Ион не ответил, слушая, и я продолжал:

— К тому же подумай сам. Ты ведь неглупый. Грищенко ещё молодой. Вернётся домой, женится, а ты кто при нём будешь?

— Я вырасту. Буду работать.

— Вырастешь здесь. Здесь и будешь работать.

Я старался, чтобы он понял. Ни я, ни старшина Грищенко, никто другой из наших не могли его везти с собой в Советский Союз. Кроме формальных прав у нас не было на то и права человеческого. Но ведь и на его родине за короткое время уже многое сделалось иным. И хотя страна пока ещё оставалась королевством, к власти пришли демократические партии, среди которых немалую роль играла и вышедшая из подполья коммунистическая. Румыния и дальше должна была пойти по свободному пути. Порядки, установленные при фашистской диктатуре, уходили навсегда. По-другому должны будут зажить такие бедняки, как семья Петреску.

— Ты сумеешь учиться дальше, Ион. Ты способный. Можешь быть не только шофёром — техником или инженером.

Но моя речь, по-видимому, не произвела нужного впечатления. Погоны на плечах мальчика задрожали. Не знаю, слушал ли он то, что я ему говорил, но теперь он плакал.

Я взял Иона за плечи и повернул лицом к себе.

— Что ты, гвардии Ион, разве можно?! Подумай, ведь ты солдат. Ну, что такое, честное слово?! Поразмысли, сколько не вернётся домой из тех, кто воевал. Ты умел держаться, прощаясь с погибшими товарищами. Разве стоит лить слёзы теперь?!

— Лучше бы пусть меня убило, — выдавил он сквозь всхлипывания.

— Ну, это ты уже городишь просто глупость, — рассердился я. — Никуда не годится.

Он перестал всхлипывать, глухо проговорил:

— Я хочу быть вашим, советским.

— Нельзя, Ион, — решительно отрезал я и добавил: — Мы отправим тебя хорошо одетым. Дадим и подарки для дома. Надеюсь, ты уже сжёг свою знаменитую шляпу и парадные штаны?

Хотел, чтобы мальчишка хотя бы улыбнулся, но ему, видно, было не до веселья.

Мы поднялись, я протянул ему руку, ободряюще сказал:

— Держи пять! Ты больше не военный. Мы тоже скоро демобилизуемся и не станем военными. Но мы с тобой, товарищ Ион Петреску, останемся друзьями. Слышишь, дорогой Ваня?!

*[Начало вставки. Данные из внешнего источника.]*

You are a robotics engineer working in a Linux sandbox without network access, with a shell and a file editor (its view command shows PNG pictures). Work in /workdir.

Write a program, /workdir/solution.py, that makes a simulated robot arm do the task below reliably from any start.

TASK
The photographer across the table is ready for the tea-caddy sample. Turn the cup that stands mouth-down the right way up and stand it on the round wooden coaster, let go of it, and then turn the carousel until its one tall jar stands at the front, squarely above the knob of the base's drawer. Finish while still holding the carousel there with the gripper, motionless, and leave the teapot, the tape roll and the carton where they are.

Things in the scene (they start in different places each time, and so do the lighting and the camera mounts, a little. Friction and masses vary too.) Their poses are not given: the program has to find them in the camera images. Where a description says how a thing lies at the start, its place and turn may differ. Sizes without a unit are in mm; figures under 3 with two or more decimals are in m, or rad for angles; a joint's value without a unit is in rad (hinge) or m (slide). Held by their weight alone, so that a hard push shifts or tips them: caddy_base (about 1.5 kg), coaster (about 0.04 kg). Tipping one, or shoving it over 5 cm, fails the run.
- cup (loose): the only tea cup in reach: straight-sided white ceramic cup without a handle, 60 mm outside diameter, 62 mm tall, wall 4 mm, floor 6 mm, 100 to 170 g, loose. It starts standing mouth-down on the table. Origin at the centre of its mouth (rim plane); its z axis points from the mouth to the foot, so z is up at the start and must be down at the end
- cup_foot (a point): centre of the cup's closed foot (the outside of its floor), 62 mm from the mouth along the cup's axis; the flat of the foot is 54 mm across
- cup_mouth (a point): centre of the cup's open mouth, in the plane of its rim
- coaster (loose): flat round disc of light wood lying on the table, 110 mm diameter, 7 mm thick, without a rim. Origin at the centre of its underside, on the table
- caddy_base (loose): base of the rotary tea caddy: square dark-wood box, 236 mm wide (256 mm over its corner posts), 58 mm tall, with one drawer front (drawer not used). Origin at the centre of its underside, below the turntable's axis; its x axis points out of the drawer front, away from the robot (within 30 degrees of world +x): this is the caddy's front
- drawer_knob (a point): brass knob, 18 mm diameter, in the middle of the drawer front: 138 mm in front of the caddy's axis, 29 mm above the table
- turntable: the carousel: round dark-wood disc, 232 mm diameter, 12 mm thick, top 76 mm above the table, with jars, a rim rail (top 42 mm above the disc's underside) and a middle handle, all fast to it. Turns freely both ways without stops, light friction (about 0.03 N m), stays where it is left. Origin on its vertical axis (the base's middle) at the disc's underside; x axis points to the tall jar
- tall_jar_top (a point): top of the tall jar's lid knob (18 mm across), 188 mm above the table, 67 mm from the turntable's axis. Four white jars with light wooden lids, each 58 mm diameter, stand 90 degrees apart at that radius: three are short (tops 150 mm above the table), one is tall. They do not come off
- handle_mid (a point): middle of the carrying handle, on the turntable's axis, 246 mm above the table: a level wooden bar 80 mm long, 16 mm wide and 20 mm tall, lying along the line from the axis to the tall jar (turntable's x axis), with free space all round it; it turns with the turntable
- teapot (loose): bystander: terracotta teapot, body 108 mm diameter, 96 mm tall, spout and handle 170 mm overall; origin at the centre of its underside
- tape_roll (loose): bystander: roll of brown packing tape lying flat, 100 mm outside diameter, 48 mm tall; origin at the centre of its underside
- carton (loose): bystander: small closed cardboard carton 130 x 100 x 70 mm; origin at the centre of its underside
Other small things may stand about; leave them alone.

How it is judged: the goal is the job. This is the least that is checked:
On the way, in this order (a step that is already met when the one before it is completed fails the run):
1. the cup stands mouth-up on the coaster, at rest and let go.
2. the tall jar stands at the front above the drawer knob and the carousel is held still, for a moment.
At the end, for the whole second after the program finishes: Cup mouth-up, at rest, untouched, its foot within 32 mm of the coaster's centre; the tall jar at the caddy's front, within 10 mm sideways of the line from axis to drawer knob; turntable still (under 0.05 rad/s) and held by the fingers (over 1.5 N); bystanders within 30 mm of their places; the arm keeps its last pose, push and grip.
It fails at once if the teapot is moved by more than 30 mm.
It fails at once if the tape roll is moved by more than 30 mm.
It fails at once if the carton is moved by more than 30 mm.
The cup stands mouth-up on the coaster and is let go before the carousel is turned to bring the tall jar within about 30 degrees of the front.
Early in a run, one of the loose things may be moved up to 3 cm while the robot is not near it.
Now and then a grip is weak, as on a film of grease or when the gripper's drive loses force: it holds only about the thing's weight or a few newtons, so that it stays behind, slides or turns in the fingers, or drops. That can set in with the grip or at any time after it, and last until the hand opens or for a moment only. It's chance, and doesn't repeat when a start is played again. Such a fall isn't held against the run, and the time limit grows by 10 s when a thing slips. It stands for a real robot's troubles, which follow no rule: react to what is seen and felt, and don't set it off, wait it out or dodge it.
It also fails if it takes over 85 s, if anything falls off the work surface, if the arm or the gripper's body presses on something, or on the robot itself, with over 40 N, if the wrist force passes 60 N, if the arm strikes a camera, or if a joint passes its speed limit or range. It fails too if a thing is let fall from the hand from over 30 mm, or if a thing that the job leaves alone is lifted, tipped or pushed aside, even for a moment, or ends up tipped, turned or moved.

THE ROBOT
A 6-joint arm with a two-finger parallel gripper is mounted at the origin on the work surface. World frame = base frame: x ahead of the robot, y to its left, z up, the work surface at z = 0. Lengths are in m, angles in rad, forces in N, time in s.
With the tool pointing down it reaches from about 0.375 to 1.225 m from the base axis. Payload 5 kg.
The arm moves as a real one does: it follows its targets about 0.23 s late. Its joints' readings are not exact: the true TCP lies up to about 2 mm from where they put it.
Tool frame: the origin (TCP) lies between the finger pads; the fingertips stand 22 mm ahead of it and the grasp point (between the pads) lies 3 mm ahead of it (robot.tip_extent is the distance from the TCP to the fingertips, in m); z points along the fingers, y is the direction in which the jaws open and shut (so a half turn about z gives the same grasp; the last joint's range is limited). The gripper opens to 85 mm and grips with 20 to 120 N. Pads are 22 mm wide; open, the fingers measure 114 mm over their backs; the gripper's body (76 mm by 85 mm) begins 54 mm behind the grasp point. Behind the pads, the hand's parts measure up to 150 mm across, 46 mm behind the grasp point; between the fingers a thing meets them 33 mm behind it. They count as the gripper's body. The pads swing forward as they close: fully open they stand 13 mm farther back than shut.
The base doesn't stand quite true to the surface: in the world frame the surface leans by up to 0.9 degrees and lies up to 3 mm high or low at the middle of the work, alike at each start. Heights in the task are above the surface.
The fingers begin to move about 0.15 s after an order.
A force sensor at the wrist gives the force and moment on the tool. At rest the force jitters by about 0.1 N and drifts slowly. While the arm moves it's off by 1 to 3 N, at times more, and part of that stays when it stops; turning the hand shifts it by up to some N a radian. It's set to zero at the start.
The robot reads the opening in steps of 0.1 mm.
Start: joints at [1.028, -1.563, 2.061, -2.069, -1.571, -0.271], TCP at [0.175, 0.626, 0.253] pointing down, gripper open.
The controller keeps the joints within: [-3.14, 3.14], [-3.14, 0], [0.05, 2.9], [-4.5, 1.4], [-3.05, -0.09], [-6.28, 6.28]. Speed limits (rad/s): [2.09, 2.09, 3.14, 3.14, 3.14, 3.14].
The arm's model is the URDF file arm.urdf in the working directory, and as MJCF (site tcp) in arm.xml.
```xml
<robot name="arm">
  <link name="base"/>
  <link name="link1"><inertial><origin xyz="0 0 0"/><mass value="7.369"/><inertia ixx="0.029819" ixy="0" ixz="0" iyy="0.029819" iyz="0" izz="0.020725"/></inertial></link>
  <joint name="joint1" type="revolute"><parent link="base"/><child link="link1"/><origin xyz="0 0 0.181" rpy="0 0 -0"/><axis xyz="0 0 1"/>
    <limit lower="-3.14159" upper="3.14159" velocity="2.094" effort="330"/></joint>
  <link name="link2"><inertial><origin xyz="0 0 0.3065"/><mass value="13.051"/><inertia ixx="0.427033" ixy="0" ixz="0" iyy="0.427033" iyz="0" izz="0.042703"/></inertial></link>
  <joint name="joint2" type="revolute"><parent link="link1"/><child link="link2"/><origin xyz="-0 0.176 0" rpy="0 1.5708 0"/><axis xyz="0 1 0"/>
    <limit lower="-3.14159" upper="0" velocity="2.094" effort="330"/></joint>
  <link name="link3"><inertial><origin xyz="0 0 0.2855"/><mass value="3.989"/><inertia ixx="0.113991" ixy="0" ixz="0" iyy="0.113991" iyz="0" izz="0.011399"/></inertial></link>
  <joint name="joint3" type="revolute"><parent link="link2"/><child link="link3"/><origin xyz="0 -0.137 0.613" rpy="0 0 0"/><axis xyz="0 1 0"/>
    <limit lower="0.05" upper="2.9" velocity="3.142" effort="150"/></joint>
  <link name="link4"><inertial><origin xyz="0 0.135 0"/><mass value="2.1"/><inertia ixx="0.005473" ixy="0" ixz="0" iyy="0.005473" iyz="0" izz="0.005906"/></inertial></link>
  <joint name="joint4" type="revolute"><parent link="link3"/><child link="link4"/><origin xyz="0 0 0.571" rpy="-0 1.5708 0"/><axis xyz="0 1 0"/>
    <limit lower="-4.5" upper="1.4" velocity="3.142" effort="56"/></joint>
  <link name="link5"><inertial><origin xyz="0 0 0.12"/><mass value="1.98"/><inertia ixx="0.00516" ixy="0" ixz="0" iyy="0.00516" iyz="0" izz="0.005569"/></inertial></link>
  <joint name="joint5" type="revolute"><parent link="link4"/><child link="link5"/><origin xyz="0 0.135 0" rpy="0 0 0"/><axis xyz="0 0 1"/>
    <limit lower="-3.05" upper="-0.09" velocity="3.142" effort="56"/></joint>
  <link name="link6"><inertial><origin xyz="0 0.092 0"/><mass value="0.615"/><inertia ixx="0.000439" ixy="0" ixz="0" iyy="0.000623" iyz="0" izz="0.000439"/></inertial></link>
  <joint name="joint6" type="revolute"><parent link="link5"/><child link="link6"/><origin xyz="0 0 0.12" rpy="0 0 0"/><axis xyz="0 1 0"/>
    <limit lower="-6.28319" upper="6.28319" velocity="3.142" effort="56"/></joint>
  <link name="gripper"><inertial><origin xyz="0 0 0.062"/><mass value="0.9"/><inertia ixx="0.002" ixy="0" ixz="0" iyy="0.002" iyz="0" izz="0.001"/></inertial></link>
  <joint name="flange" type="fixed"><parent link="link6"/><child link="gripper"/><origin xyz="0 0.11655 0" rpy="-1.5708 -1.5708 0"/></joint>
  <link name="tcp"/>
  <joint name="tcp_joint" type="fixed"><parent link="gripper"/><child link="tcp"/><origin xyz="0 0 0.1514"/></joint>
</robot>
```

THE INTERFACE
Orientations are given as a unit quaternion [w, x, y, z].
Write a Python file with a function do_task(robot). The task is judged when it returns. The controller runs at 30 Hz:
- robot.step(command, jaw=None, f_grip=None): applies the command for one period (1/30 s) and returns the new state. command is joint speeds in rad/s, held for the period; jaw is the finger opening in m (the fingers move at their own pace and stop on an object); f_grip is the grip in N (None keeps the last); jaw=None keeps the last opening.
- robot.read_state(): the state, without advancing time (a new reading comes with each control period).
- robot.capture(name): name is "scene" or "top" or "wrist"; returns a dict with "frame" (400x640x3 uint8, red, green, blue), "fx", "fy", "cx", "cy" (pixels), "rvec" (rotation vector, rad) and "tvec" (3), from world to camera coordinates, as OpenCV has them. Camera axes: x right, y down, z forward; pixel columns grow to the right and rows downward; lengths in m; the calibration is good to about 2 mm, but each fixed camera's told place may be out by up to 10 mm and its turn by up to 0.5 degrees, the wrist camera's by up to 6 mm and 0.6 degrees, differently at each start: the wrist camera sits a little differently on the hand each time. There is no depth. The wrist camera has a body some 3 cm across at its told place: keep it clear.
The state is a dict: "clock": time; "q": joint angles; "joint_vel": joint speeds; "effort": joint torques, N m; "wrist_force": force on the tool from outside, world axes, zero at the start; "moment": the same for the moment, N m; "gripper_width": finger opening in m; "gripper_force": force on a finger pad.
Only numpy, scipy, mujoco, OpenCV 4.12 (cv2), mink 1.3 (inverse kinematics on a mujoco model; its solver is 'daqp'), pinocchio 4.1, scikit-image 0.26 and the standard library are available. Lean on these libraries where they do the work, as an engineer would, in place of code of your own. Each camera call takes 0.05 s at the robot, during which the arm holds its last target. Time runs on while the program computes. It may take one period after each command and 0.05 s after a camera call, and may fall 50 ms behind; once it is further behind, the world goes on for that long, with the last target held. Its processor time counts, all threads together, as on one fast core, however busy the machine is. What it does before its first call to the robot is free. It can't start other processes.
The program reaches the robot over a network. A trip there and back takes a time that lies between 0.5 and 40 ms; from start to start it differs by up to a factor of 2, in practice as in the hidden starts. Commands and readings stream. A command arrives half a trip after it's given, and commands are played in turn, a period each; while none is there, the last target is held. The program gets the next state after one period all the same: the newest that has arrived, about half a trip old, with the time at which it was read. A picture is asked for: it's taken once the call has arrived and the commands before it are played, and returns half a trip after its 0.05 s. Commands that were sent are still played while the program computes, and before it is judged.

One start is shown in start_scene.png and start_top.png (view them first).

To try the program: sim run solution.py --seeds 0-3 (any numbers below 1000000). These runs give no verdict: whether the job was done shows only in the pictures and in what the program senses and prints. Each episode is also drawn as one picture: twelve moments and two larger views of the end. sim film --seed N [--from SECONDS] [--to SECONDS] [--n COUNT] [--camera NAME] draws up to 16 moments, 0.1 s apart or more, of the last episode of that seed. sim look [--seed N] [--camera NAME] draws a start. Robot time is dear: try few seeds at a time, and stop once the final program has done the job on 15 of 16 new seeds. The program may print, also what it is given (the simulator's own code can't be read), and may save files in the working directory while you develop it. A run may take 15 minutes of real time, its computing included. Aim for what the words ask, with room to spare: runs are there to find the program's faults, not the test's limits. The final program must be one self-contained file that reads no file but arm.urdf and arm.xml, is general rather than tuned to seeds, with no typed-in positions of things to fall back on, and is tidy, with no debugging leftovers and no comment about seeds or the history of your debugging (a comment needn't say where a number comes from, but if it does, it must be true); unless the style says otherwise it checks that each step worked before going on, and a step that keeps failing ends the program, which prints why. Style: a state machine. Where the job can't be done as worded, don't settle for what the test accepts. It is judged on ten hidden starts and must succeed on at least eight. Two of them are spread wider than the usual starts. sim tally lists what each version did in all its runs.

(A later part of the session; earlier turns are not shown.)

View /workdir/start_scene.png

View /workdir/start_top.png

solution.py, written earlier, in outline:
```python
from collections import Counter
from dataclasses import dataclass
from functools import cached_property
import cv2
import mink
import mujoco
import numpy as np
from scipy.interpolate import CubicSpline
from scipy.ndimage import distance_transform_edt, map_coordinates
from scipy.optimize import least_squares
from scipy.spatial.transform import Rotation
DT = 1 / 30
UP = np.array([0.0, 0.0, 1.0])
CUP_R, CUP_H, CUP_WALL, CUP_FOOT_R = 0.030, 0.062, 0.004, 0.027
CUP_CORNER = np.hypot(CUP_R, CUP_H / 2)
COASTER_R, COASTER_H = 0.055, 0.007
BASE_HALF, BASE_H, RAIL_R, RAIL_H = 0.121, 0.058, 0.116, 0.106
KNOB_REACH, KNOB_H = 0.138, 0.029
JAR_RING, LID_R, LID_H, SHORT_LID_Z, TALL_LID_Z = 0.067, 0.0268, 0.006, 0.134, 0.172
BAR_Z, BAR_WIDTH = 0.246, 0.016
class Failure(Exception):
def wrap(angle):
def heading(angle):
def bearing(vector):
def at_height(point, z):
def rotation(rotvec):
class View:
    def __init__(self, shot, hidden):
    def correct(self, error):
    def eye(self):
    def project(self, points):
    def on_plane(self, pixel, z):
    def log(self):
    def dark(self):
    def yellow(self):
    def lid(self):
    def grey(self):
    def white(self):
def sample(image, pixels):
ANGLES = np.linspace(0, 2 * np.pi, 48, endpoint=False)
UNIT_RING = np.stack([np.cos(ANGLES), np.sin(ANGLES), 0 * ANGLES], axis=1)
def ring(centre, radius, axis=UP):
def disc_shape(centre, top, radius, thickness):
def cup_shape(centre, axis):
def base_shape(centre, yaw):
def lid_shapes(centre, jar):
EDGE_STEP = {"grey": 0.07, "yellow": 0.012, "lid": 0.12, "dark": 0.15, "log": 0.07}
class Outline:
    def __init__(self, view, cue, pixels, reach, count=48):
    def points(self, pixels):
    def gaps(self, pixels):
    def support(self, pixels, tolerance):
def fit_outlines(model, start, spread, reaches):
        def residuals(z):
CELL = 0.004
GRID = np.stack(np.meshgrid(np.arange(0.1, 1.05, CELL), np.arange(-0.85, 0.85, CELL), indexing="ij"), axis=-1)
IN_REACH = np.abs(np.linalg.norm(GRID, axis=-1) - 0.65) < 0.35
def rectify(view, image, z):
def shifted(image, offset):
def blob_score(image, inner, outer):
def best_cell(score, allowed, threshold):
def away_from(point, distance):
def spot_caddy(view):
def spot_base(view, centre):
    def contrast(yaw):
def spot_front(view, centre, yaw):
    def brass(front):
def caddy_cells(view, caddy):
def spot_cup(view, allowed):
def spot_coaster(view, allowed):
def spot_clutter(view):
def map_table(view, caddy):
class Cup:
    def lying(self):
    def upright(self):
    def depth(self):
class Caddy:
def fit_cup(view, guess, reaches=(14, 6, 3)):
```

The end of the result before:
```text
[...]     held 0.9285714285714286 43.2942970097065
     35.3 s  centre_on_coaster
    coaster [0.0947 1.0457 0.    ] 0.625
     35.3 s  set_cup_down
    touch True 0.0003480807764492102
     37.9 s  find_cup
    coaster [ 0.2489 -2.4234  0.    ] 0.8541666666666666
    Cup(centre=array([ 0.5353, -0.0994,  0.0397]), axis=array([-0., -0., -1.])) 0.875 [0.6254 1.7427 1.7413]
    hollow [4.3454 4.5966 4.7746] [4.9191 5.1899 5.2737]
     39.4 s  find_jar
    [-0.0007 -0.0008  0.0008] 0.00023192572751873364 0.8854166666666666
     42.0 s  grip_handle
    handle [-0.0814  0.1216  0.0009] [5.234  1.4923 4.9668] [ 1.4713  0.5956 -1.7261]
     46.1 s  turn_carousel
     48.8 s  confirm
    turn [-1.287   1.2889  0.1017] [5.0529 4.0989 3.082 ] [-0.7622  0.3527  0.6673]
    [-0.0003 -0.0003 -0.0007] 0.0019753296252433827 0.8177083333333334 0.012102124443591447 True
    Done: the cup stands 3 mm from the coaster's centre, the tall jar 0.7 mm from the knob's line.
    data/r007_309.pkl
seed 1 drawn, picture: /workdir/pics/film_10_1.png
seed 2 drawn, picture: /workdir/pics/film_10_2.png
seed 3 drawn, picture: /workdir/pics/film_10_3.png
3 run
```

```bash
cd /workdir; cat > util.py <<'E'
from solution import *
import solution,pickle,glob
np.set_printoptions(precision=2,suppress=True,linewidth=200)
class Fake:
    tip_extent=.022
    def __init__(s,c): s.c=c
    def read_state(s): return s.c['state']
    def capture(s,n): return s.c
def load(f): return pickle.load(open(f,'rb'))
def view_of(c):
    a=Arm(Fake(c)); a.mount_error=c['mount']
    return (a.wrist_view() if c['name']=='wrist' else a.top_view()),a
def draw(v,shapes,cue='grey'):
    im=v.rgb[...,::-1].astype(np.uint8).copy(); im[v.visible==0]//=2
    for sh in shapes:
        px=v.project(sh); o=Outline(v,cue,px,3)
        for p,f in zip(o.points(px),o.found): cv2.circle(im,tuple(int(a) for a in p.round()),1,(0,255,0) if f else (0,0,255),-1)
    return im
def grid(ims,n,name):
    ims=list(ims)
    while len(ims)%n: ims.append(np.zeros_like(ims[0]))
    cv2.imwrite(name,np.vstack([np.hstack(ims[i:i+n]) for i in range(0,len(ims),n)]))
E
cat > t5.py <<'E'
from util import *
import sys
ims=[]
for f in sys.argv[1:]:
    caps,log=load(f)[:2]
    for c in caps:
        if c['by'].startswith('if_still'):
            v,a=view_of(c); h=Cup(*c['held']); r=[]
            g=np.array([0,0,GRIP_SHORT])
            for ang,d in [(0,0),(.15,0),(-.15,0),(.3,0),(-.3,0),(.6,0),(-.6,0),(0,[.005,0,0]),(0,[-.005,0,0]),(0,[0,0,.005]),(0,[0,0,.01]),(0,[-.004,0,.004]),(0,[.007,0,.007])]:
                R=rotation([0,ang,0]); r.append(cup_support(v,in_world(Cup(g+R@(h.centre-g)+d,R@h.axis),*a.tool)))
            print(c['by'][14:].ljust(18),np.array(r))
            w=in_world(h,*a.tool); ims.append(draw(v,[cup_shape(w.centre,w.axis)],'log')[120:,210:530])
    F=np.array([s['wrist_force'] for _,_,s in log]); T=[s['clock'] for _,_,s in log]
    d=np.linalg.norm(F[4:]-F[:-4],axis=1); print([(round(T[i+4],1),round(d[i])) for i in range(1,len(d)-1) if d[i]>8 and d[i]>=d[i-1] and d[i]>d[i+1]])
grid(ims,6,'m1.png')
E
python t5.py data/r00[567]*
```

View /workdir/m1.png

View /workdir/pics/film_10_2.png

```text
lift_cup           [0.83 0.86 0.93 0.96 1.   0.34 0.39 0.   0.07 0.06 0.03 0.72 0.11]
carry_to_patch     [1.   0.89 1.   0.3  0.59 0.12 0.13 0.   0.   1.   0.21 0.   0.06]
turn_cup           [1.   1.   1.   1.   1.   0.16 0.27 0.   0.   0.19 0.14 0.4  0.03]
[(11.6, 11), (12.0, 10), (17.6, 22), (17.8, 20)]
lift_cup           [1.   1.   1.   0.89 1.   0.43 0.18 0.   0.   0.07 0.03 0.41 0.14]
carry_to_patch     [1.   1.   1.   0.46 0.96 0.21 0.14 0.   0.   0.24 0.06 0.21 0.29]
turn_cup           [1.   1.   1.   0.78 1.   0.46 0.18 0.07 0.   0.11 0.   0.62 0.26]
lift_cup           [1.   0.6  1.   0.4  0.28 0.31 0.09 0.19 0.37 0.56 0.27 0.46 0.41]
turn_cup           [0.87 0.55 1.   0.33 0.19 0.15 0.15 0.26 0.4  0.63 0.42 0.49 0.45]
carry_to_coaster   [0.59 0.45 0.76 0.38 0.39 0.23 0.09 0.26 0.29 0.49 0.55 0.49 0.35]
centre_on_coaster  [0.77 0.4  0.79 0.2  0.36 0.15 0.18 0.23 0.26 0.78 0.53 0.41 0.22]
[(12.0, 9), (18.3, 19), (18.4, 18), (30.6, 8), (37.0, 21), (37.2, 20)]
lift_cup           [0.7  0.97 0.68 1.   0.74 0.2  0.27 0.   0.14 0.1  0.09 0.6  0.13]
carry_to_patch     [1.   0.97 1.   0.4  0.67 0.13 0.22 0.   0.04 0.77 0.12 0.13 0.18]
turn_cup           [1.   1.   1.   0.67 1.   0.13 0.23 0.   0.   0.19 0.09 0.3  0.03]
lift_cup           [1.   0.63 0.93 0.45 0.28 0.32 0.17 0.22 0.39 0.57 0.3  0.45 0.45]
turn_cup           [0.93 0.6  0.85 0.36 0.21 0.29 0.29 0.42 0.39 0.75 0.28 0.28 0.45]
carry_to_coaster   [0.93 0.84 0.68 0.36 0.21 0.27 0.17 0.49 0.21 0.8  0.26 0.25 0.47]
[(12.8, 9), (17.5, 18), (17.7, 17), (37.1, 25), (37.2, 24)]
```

Подобие улыбки всё же дрогнуло на его побледневших губах. Он ответно дал мне свою руку.

— Форте бине, — сказал я, что по-румынски значило: «Очень хорошо». Пора было кончать тяжёлый разговор. Дел при разгрузке оставалось предостаточно. Но Ион ещё не хотел со мной расставаться. Он вопрошающе смотрел на меня. Думалось, сейчас всё начнётся сначала, но Ион только попросил:

— Можно мне, побуду, пока не поедете?

— Разумеется, что за вопрос? Проводишь нас.

Надо было расходиться. И тут меня охватили сомнения. Я знал настойчивость натуры мальчишки. Знал и его умение порой схитрить. Припомнилось: за несколько лет до войны в трюмах советских кораблей, отплывавших в Испанию, находили проникших туда подростков. Они во что бы то ни стало хотели воевать с фашистами на стороне испанского народа. С помощью милиции их возвращали по домам. А что, если и наш Ион возьмёт да и запрячется где-нибудь среди груза, а объявится уже на нашей территории? Ведь по простоте душевной ему может в том помочь кто-нибудь из солдат. Будет история. Придётся возвращать перебежчика домой. Но не сдавать же сейчас его в руки полиции, чтобы та направила его к матери. Нет, такое недоверие было бы предательством по отношению к нашему добровольцу.